Spot on, Bertha
I keep getting asked about my Fall marathon like I must have a Fall marathon. It's a valid question though, if one wonders why someone would run 1.5-2 plus hour runs on weekends without a plan or goal in mind. I wonder the same thing myself sometimes, when my alarm clock goes off at 5 am on a Saturday and I grab Gatorade, snacks and dollar bills on my way out the door, keys in my teeth, pulling my cap down low, rubbing the sleep out of my eyes, and hopping on one leg to get my shoe on. Or when I pop an ibuprofen in the afternoon, achey and tired after my morning exploits in the oppresive heat.
"Why?" one might ask. "What's the point?"
I didn't exactly know how to articulate the answer, even though articulating things is my specialty (I hope my editor isn't reading this). I know I always feel better after my run, even if I'm depleted in my body - my soul is full. I know I need that time with my friends. But as far as a goal...? A method to my madness and my miles...? Hmmmm.
One morning this week I read a devotional before my run and had one of those "Ahhhh-HA!" moments where I can picture the cartoon lightbulb in a bubble over my head. The devotional theme was a reflection on the importance of preparedness.

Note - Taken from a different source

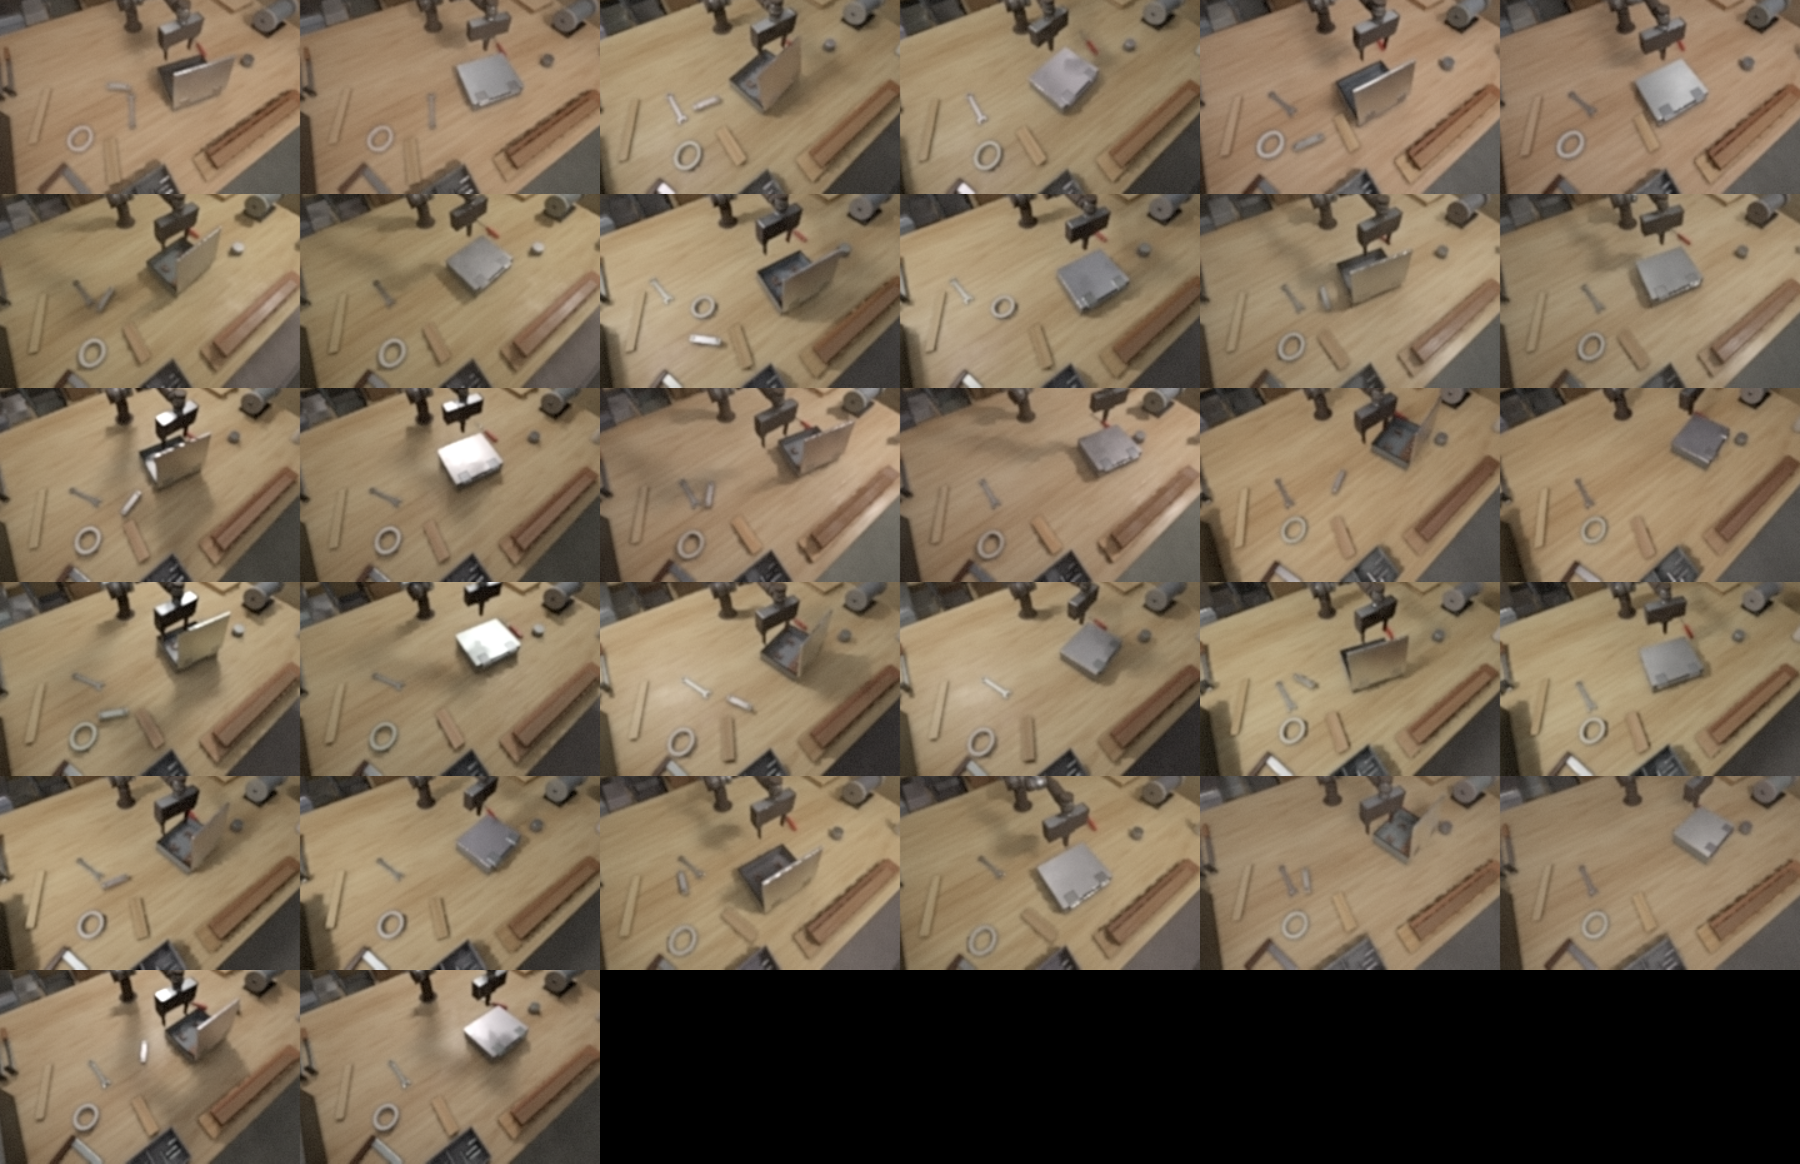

It began by saying, "Bless me and make me a blessing." Then it went on to explain that the biggest way we can help those we love is by having already helped ourselves. This means we are supposed to deal with our own stuff, tidy up our own lives and our own hearts. We are supposed to work at our fitness (I of course use this word, the author didn't) in all capacities (spiritual, mental, emotional, physical), and not simply because it is an end in itself, but because we are in a constant state of being made ready. If we are fit, in every sense of that word, then when someone we love needs us, we can make a difference for them. In that way, and in many others, every hill is a metaphor...we trudge up it knowing that we may be called upon to carry someone else up it the next time. In this manner and for this reason, we work hard to be stronger, fitter, faster, more agile. Fitness has a purpose far beyond vanity, beyond even good health, when a person is trained to think of it in these terms.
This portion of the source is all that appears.